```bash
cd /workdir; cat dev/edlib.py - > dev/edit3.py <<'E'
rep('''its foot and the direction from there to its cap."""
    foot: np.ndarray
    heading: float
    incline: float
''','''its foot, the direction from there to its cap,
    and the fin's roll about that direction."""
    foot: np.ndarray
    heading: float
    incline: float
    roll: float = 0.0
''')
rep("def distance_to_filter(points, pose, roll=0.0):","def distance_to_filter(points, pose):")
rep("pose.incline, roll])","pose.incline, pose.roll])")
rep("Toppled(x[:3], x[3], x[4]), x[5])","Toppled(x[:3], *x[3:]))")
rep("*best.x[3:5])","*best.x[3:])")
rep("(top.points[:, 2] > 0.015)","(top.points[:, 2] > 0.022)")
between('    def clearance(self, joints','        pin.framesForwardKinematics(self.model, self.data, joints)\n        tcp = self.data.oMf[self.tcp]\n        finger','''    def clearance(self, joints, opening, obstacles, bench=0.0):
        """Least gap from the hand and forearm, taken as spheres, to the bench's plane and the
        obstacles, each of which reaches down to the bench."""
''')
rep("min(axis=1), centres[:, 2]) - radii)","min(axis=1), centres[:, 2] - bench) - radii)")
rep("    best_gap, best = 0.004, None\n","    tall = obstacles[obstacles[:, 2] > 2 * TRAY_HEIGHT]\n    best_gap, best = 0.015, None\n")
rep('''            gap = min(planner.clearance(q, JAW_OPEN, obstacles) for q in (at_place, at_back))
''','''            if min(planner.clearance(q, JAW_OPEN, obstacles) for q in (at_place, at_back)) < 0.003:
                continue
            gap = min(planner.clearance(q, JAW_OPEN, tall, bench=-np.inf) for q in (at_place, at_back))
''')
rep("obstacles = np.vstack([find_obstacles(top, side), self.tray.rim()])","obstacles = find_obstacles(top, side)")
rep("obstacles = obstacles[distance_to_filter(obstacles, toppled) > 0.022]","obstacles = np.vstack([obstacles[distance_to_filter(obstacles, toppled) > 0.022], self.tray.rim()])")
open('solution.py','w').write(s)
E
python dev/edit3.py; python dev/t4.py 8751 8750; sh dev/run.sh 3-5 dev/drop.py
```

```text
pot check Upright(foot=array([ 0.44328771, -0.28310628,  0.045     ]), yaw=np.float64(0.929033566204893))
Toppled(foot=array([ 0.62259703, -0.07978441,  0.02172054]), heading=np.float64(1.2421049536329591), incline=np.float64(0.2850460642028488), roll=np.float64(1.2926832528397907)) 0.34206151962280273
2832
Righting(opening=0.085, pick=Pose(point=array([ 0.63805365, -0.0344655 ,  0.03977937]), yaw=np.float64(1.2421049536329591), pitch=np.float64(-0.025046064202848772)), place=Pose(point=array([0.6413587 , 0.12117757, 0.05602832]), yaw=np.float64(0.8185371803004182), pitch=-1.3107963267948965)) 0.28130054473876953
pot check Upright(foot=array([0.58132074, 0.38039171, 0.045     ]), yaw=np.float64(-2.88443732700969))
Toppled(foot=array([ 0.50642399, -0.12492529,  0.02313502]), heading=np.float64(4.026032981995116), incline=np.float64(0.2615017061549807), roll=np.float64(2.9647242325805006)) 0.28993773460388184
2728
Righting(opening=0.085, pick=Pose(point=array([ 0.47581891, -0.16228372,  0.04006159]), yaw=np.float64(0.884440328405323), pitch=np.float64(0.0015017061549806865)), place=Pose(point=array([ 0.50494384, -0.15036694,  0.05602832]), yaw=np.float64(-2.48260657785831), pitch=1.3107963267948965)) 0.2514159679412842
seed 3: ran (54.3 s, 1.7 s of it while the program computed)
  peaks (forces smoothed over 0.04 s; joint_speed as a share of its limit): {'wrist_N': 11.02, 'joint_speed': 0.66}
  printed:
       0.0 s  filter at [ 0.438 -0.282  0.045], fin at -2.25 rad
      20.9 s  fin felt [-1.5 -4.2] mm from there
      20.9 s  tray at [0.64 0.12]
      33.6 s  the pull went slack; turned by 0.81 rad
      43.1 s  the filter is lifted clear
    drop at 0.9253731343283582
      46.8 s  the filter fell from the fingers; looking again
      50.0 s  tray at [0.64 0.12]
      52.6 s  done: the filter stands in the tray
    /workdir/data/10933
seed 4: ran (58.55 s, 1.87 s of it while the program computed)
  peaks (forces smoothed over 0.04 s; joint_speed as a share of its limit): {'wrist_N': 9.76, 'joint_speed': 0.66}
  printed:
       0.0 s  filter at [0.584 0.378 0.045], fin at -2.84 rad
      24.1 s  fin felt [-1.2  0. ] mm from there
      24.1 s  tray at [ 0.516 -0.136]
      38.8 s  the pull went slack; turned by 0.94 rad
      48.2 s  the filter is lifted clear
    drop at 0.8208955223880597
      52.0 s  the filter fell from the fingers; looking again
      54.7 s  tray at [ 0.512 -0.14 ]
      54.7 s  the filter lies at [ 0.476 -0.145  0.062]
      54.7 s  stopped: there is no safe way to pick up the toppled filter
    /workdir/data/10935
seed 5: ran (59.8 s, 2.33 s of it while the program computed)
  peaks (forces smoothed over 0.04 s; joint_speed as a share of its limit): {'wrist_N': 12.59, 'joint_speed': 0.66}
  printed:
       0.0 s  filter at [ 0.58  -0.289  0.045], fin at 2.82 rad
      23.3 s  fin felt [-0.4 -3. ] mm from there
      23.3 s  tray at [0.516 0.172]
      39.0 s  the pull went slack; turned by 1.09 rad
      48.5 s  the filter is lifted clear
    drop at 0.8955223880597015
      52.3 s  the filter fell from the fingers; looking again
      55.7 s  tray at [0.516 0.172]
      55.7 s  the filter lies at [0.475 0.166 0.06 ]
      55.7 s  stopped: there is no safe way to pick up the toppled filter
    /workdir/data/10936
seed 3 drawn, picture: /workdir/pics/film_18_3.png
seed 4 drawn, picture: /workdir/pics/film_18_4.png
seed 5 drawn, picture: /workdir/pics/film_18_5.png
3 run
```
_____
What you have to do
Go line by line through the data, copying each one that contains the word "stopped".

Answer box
      54.7 s  stopped: there is no safe way to pick up the toppled filter
      55.7 s  stopped: there is no safe way to pick up the toppled filter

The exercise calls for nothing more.